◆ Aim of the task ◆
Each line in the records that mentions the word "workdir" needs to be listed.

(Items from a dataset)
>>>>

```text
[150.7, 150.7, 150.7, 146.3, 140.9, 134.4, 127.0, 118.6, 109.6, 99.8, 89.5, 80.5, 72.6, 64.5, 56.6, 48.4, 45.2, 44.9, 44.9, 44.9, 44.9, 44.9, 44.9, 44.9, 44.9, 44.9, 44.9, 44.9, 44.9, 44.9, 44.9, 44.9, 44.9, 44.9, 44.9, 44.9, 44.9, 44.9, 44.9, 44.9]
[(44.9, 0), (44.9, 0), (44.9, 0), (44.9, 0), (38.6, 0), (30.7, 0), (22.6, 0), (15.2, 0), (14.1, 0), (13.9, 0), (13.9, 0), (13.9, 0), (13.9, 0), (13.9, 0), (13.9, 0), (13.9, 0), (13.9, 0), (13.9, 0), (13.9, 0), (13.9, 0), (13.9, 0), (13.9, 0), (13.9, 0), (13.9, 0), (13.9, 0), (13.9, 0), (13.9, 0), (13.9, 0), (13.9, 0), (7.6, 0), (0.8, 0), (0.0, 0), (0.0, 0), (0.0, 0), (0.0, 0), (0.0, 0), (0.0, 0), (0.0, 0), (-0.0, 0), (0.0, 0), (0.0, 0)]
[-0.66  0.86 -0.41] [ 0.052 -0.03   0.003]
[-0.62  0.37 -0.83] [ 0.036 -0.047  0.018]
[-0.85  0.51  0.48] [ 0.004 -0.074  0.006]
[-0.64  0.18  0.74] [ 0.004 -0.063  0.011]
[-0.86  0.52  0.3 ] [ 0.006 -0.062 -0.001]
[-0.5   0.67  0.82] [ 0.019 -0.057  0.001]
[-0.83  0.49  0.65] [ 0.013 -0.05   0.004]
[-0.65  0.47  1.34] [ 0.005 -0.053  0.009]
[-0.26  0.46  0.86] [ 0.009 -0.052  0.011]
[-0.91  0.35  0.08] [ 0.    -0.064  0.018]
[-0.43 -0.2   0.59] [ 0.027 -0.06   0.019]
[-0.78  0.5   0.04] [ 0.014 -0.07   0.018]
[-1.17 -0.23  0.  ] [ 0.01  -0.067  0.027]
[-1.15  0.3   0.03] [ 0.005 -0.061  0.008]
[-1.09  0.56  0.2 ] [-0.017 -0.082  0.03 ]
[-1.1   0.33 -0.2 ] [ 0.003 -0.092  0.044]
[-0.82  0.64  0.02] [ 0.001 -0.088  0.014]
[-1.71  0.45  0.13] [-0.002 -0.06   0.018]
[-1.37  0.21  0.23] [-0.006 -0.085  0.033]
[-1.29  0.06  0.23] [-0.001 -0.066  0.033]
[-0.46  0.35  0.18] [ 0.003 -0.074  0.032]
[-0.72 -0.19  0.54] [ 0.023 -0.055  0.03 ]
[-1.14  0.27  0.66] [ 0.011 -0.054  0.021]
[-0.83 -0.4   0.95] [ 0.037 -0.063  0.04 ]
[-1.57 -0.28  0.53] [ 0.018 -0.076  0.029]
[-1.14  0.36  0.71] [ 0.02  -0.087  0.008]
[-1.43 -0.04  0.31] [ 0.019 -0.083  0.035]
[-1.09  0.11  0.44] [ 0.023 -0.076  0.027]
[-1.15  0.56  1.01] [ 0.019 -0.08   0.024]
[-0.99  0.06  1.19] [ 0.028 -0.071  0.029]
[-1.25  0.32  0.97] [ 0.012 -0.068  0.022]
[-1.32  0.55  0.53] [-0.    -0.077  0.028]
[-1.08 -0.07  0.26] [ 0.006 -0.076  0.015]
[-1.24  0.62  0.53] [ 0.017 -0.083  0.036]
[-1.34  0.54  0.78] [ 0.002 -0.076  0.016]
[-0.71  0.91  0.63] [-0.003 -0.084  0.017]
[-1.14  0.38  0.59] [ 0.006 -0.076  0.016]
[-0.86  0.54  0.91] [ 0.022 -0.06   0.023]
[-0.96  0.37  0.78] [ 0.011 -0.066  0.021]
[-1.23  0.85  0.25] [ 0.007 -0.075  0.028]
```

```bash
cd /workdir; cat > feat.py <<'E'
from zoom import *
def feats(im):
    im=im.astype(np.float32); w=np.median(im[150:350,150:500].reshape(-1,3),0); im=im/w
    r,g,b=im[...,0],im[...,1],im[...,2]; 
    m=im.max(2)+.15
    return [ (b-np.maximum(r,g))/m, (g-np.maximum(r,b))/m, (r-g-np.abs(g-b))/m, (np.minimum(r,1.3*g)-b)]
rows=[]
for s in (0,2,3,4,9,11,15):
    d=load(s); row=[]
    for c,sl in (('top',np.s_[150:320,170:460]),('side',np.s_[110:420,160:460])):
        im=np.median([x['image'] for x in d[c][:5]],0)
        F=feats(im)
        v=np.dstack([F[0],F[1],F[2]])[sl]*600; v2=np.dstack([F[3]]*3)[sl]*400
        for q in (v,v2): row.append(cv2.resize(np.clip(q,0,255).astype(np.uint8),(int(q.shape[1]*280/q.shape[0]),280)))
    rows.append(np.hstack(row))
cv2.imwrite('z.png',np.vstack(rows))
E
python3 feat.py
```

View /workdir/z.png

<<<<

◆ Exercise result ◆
cd /workdir; cat > feat.py <<'E'
View /workdir/z.png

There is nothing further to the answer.